Bus scheduling: What is the art behind it?

For some, bus scheduling seems like a dark art that is practiced in shadowy corners of the operator’s head office. Others may assume that algorithms and AI make all the decisions in the misty reaches of the cloud.

But which is it? What do schedulers do and why do they do it? To explain, it is easiest to look at the basics.

Building blocks for bus scheduling

We should all be able to agree with the statement that a scheduler must compile the most cost effective and operable set of timetables, driver duties and rosters possible.

Creating efficient duties is good, but operable duties are what is really required.

A scheduler could ensure that duties pay only the bare minimum and weed out any pay for unproductive time. But that is no good if you lose all the flexibility within the schedule. Is it really efficient to reduce your pay by 15min on paper, only to actually pay two or three hours’ overtime on top?

Another statement is that a scheduler needs to feed a multitude of downstream systems with data.

The most basic example of that is informing allocators of the duties that have been planned. However, in a fast-moving world where data is king, it is usually schedulers who provide data in various formats to more and more downstream systems.
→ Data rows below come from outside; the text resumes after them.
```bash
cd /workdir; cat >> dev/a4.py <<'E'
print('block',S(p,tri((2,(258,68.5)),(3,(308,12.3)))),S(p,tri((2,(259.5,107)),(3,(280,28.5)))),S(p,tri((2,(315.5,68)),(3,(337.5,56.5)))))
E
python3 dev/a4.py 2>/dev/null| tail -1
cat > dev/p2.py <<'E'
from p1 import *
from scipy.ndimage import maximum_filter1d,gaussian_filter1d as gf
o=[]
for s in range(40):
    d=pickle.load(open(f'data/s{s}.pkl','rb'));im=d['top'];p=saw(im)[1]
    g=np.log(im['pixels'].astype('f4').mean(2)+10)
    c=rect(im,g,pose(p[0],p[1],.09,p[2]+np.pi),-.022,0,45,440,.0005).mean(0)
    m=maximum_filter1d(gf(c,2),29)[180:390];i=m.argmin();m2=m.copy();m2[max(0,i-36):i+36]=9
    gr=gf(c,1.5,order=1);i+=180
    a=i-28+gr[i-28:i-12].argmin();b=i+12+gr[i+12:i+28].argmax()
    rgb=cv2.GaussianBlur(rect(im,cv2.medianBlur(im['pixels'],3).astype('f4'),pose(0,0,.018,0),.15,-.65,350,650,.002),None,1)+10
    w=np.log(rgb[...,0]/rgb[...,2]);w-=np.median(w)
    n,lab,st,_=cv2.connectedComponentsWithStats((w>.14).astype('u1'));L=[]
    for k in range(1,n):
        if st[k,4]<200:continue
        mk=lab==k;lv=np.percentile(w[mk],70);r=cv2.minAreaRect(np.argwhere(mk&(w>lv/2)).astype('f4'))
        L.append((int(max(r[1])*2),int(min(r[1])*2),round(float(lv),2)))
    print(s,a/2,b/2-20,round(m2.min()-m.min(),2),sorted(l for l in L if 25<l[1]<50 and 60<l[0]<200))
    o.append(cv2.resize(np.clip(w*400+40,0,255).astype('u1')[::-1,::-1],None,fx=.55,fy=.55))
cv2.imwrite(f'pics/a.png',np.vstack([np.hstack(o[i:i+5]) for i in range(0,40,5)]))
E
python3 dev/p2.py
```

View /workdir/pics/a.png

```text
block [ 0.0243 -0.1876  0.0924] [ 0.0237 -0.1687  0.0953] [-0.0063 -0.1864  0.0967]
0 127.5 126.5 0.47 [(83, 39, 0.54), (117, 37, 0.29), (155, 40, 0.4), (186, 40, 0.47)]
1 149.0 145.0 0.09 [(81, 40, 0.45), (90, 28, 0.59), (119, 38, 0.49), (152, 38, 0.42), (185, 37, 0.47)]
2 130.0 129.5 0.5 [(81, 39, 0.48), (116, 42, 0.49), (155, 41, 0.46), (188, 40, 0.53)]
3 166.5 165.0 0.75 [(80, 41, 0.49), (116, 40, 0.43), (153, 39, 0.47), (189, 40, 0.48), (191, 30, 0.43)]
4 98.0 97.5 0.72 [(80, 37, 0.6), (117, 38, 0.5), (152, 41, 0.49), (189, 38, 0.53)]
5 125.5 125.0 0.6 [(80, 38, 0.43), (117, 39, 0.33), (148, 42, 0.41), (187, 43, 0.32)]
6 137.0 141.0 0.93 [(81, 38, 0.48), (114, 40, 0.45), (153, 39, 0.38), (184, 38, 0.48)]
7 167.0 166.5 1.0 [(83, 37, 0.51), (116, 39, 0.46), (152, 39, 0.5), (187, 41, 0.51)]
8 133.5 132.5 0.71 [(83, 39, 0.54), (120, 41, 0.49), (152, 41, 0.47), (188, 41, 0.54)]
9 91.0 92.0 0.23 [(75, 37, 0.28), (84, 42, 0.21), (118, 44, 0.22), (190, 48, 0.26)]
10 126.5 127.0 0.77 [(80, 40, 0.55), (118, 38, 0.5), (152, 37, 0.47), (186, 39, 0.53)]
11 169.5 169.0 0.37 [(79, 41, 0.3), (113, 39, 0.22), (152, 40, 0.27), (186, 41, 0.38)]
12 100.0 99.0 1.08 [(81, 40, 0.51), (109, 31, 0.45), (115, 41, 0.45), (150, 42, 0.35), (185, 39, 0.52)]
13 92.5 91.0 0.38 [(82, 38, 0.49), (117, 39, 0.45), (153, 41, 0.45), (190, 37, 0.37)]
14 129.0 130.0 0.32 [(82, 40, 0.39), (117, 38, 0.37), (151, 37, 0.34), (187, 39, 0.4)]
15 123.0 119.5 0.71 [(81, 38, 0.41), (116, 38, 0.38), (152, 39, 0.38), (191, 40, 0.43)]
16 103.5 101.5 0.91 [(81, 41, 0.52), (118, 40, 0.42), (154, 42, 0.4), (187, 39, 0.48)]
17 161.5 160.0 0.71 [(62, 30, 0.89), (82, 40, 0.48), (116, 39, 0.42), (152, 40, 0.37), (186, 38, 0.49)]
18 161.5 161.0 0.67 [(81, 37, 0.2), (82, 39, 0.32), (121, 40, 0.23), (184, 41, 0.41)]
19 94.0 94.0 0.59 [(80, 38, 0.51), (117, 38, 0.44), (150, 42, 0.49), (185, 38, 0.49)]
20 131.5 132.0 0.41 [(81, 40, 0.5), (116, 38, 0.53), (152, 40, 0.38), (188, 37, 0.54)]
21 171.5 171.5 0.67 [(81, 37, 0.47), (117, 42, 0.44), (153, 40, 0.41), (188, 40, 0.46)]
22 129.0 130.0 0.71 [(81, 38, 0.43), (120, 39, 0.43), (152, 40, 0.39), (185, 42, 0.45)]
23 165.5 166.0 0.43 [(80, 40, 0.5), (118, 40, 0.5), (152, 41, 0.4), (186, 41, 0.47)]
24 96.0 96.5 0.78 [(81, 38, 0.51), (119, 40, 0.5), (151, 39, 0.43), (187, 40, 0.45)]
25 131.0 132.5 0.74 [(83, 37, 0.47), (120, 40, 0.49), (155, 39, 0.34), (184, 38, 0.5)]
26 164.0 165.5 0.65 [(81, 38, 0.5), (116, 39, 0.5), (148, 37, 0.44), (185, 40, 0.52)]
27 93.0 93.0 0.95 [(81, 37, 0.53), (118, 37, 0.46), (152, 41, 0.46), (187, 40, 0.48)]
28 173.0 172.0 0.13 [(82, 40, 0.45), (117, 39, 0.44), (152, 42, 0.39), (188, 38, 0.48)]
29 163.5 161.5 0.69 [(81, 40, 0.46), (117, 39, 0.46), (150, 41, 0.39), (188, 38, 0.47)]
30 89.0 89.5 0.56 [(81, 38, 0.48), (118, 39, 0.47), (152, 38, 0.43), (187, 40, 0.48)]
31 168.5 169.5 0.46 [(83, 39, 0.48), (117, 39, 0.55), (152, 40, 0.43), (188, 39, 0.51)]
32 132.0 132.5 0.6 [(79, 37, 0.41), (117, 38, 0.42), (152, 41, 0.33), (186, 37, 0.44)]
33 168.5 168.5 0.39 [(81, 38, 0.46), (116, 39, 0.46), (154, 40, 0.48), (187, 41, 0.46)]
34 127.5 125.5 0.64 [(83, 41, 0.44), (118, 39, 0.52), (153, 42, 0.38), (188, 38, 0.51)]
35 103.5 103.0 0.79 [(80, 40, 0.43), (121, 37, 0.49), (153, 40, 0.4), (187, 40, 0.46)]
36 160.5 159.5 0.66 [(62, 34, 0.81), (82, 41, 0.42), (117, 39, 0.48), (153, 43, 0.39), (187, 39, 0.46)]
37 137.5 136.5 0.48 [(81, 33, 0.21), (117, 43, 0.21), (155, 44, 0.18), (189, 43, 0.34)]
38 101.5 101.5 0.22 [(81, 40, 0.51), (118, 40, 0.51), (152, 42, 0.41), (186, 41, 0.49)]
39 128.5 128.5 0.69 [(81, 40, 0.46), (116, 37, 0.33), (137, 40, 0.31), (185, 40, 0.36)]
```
They include ticket machines, real time information providers, websites and mobile apps, to name but a few. Additionally, the Bus Services Act will soon require more data from every operator – much of which, I am sure, will be administered by the scheduler.

Controlling costs via clever bus scheduling

Bus scheduling
Schedulers dictate an operator’s PVR

It could be said that a scheduler controls all major cost centres within an operator.

The scheduler dictates the number of duties a set of timetables requires. That filters through to how many rota lines exist and how many holiday weeks are needed, the number of DCPC days and so on.

If you have a scheduler who consistently schedules more duties than are required, there will obviously be big knock-on effects.

Perhaps less obvious is that the scheduler will also dictate the number of vehicles your company runs. The more that are in use, the more engineers, spare parts and land to house them are required.

It is also worth saying that utilising unsuitable vehicles on certain routes or journeys has the real potential to increase the amount of work your engineers have and the number of vehicles that are needed to meet PVR each morning.

What actually is a bus scheduler’s job?

The three points above outline what a scheduler does. However, none of them explain what the scheduler’s job actually is. Put simply, a scheduler’s role is to keep everyone happy.

That may sound like quite an abstract concept. But when boiled down, the person with responsibility for bus scheduling has the task of keeping the whole business ticking over. That surely works better when everyone is happy.

A good set of schedules can keep all the below satisfied:

  • Allocators
  • Customers
  • Drivers
  • Engineers
  • Local authorities
  • Shareholders
  • Traffic Commissioners.

The skill of schedulers is in successfully balancing the different needs and wants of every stakeholder invested in the company. Too often, schedulers can be pressured into only satisfying one group of people, which ultimately fails.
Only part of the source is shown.